The Dragon and the Elephant: India and China
in the Asian Century
Essay Topic No 1
“It is the context and circumstances prevalent in any nation that should determine its policies and strategies of growth” (Mahtaney, 2010, p. 159). Illustrate the truth or falsehood of this statement with reference to either India or China _____________________________________________________________________ “An ounce of practice is worth more than tons of preaching” (Mahatma Gandhi, 1946).
Economic thought is an ever-adapting philosophy, which has been ‘preached’ by many differing schools of thought throughout the centuries. In this current global economic context, the majority of worldwide economic strategies and polices adhere to the neo-liberalism ideologies of deregulation, privatisation, financial and trade liberalisation (Mahtaney, 2007, p. 4). These guiding principle policies were firstly introduced with the creation of the Bretton Woods Conference in 1944 after the conclusion of the Second World War. The significance of the Bretton Woods Agreements, in regards to India’s journey to economic growth and development, is that it set the world stage up for global adoption of liberalism and capitalist ideologies. Although the Bretton Woods System eventually collapsed in 1973, global regulatory institutions of the liberalisation agenda such as the World Bank, the International Monetary Fund (IMF) and the World Trade Organisation (WTO) still exist today. Interestingly, the Bretton Woods Agreements were primarily discussed among the world’s leading political and economic delegates representing forty-four nations. However, the main perspective and interests offered at the Conferences was that of the Western World, most notably the United States, Great Britain and France. A result of the Western World dominating the reconstruction of a war torn global economy, was the distinction between the developed and developing nations became 2
increasing apparent. In response to the emergence of economically inefficient and undeveloped nations such as India, the West once again ‘preached’ a liberalised economic strategy known as the Washington Consensus in 1989, which was supported by the World Bank, the US Treasury and the IMF. However, the Western solution for the developing world did not prove to be successful, what did in fact produce economic efficiency was a heavily regulated and centrally planned economy which occurred with the Indian Independence in 1947. For over five decades, the Indian government slowly ‘practiced an ounce’ of liberalisation rather than completely opening up their economy to globalisation and the free market. A result of this protectionist strategy is that modern India maintains the second steadiest average growth rate of 5.5% annum, behind China at 7.4%, mainly though the growth in the service industries (Gupta, 2009, p. 219). The failure of the Washington Consensus alludes to the notion that one single economic formula, which does not consider a nation’s context, religion, social cohesion, geography, economic and political interests, simply cannot be efficient.

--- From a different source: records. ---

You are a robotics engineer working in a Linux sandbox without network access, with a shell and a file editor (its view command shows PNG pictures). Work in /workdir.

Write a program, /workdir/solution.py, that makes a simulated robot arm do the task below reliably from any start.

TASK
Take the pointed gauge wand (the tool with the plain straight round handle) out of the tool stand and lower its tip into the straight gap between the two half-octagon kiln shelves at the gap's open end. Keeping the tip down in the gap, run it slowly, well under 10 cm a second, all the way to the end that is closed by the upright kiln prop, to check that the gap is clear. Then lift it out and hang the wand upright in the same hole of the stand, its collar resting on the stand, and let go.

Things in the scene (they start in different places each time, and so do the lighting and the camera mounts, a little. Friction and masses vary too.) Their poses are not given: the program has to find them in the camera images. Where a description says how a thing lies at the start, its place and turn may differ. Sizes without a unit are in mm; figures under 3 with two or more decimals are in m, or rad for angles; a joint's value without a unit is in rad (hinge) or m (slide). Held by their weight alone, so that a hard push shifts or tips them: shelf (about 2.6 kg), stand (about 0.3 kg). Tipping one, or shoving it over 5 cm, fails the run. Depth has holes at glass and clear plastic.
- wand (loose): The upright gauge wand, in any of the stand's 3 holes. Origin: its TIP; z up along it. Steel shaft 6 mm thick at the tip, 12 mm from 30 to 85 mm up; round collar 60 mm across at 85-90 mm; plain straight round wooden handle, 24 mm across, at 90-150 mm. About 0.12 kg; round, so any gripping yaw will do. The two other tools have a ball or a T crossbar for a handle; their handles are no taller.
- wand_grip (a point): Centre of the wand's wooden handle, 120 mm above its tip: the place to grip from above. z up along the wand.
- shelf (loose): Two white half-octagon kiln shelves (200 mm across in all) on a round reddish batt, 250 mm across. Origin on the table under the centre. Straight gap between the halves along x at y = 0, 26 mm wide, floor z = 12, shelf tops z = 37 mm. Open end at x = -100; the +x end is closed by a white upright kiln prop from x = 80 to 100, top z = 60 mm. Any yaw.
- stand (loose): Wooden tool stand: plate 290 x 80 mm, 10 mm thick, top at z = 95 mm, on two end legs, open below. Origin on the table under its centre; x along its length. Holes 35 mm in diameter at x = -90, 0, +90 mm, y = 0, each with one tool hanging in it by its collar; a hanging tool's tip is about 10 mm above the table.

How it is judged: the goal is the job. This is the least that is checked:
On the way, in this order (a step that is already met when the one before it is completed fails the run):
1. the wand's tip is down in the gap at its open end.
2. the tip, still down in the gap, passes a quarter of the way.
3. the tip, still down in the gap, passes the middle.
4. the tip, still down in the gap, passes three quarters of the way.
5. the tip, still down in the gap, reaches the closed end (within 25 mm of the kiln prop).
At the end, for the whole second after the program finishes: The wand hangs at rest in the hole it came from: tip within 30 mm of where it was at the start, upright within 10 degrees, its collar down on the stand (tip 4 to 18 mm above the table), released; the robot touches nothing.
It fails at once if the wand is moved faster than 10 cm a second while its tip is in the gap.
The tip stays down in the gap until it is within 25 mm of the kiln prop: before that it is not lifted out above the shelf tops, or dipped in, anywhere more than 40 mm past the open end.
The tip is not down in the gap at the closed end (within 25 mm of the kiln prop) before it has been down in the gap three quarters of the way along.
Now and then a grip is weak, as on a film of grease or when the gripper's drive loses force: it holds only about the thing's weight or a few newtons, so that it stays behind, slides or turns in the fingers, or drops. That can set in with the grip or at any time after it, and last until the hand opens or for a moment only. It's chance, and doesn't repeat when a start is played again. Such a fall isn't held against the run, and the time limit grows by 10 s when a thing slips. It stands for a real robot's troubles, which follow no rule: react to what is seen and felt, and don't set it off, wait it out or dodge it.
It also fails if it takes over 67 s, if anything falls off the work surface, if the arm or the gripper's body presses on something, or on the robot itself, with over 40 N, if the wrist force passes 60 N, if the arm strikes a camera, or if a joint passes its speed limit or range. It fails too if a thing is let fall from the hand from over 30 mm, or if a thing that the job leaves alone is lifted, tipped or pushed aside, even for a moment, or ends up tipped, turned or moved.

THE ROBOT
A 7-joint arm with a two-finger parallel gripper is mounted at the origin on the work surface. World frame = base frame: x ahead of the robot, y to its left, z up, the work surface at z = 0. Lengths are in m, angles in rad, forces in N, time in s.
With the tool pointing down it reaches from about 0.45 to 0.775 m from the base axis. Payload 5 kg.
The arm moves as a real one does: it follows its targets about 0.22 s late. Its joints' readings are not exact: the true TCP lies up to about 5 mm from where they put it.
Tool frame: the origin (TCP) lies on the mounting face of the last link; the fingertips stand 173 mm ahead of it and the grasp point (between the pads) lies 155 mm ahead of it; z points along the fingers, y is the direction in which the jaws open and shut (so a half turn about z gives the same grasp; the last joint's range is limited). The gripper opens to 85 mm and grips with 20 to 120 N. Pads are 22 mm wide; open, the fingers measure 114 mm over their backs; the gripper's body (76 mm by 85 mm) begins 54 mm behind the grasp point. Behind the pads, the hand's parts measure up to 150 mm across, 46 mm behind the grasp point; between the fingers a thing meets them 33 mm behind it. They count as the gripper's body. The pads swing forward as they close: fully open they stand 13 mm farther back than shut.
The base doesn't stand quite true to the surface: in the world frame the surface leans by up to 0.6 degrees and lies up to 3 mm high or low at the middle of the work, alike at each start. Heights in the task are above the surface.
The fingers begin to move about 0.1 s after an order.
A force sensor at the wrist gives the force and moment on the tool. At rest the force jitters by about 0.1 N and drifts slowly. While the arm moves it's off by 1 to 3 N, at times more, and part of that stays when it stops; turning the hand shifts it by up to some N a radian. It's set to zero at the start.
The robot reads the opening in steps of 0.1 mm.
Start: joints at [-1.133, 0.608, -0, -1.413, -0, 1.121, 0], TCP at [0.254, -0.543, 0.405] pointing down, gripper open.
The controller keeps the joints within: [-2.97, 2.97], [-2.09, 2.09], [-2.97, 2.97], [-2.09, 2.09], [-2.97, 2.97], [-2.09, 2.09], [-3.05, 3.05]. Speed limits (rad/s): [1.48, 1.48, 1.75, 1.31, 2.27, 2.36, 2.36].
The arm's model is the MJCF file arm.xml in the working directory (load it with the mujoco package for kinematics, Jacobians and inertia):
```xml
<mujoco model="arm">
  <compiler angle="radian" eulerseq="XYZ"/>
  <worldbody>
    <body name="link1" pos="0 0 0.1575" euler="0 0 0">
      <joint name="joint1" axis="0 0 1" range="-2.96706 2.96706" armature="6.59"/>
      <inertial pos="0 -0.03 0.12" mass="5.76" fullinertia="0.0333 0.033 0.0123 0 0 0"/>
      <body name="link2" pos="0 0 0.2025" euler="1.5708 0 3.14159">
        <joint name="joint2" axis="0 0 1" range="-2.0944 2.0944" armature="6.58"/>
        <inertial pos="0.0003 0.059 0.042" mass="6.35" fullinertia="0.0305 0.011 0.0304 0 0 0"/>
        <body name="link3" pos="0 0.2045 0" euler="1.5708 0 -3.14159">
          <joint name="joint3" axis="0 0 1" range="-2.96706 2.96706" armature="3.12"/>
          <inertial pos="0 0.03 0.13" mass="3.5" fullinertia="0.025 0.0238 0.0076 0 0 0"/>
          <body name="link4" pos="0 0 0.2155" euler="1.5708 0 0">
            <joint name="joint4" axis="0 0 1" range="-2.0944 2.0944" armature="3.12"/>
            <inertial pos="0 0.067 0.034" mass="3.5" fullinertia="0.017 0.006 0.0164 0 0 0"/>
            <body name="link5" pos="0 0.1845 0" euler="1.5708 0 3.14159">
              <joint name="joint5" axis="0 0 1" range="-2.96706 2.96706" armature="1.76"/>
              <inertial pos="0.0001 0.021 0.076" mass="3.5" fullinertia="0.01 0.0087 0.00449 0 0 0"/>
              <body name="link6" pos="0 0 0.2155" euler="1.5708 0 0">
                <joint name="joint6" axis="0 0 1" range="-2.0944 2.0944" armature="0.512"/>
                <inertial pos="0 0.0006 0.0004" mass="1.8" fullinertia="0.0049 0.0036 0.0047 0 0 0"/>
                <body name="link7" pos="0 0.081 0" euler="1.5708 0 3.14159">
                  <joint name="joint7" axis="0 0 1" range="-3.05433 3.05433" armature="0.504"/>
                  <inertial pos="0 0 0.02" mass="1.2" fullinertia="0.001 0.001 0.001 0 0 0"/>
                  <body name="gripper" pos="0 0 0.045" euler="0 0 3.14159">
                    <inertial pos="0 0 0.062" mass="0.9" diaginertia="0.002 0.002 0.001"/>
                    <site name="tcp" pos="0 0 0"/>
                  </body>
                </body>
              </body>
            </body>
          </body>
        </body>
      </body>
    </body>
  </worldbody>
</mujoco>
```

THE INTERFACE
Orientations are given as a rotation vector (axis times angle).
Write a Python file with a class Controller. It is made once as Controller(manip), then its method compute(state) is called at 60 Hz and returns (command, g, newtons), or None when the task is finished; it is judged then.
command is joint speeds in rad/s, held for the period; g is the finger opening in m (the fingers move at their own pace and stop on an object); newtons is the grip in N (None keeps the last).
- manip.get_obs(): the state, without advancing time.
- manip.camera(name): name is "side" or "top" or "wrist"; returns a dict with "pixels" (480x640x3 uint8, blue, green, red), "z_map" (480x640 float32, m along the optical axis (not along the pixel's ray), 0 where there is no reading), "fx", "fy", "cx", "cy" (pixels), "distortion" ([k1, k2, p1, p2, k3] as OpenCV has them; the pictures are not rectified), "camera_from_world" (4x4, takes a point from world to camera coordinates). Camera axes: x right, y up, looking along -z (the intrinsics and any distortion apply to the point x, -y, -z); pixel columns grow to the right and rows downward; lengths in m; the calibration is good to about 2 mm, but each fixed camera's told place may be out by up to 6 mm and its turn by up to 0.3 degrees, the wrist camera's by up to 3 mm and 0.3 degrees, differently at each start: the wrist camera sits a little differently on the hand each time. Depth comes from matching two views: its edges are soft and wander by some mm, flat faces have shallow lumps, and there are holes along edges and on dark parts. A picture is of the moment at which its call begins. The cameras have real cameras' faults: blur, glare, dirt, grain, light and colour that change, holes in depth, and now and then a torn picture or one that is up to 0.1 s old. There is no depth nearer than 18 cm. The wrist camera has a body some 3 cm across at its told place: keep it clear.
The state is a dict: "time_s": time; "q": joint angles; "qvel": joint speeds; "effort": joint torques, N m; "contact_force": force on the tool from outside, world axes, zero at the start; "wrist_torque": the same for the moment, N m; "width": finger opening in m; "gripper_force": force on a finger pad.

Taking into consideration the context of the world economy today, the developing world is undeniably heading towards a significant transformation with India being one of the leading nations to transition into and dominate the global economy. As Mahtaney asserts:
“India is a superpower waiting to happen. The odds are stacked in her favour, the challenge is to ensure that this is the case for a long time to come” (Mahtaney, p. 18).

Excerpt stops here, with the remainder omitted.